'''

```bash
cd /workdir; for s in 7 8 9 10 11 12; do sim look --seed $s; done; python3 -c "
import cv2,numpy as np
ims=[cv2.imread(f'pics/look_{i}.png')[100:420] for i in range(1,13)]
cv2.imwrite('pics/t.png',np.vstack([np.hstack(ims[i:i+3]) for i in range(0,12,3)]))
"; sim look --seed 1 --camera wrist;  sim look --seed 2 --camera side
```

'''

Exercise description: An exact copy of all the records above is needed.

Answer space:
```bash
cd /workdir; for s in 7 8 9 10 11 12; do sim look --seed $s; done; python3 -c "
import cv2,numpy as np
ims=[cv2.imread(f'pics/look_{i}.png')[100:420] for i in range(1,13)]
cv2.imwrite('pics/t.png',np.vstack([np.hstack(ims[i:i+3]) for i in range(0,12,3)]))
"; sim look --seed 1 --camera wrist;  sim look --seed 2 --camera side
```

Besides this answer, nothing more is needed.